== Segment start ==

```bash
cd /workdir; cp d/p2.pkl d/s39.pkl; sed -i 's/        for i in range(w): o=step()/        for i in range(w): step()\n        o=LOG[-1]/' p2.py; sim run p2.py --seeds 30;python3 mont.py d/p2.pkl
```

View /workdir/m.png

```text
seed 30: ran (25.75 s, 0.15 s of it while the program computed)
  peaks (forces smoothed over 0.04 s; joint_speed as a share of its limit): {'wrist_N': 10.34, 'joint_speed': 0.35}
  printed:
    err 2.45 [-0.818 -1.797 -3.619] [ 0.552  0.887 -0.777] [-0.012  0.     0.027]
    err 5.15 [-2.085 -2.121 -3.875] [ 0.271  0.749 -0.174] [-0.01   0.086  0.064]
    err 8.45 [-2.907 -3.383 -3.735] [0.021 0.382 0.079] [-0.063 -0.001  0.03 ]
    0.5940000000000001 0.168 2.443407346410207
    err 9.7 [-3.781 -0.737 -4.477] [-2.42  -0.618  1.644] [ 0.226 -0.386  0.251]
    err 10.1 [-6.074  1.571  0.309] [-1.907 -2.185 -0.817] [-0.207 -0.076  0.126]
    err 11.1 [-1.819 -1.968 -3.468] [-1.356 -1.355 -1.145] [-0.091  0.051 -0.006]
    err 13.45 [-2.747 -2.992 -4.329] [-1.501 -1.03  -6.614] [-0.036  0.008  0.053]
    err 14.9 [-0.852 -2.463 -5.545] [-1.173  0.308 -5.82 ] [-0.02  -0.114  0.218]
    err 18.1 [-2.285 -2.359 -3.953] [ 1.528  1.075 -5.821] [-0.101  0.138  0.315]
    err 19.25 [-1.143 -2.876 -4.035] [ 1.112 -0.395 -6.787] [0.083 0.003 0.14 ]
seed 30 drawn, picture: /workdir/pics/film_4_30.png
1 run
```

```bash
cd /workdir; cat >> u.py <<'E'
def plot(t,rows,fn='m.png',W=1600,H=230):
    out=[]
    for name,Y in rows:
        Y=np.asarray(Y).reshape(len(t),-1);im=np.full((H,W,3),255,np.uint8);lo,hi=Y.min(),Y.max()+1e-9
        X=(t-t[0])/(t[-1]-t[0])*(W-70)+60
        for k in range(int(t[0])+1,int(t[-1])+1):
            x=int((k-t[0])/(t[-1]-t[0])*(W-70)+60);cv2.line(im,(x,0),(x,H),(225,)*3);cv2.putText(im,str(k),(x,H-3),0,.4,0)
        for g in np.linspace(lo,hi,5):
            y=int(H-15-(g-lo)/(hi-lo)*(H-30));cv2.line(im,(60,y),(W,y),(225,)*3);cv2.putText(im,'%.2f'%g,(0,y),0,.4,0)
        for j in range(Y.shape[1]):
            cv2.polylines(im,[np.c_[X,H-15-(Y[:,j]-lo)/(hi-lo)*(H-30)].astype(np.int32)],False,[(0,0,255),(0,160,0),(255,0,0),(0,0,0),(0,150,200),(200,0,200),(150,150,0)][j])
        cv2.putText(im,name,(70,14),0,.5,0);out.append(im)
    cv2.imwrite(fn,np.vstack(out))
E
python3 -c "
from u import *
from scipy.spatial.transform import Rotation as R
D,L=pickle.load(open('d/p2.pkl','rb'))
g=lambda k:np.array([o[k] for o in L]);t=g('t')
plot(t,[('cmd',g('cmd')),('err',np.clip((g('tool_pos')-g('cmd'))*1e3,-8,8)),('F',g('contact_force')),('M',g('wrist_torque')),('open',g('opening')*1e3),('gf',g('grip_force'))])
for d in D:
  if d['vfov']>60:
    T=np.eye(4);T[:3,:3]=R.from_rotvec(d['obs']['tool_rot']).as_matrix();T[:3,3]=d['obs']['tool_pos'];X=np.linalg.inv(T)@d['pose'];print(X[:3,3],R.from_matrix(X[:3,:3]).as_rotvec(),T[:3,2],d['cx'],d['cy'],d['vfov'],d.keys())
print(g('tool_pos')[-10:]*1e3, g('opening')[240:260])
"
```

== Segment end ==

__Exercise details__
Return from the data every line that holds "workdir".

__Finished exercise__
cd /workdir; cp d/p2.pkl d/s39.pkl; sed -i 's/        for i in range(w): o=step()/        for i in range(w): step()\n        o=LOG[-1]/' p2.py; sim run p2.py --seeds 30;python3 mont.py d/p2.pkl
View /workdir/m.png
seed 30 drawn, picture: /workdir/pics/film_4_30.png
cd /workdir; cat >> u.py <<'E'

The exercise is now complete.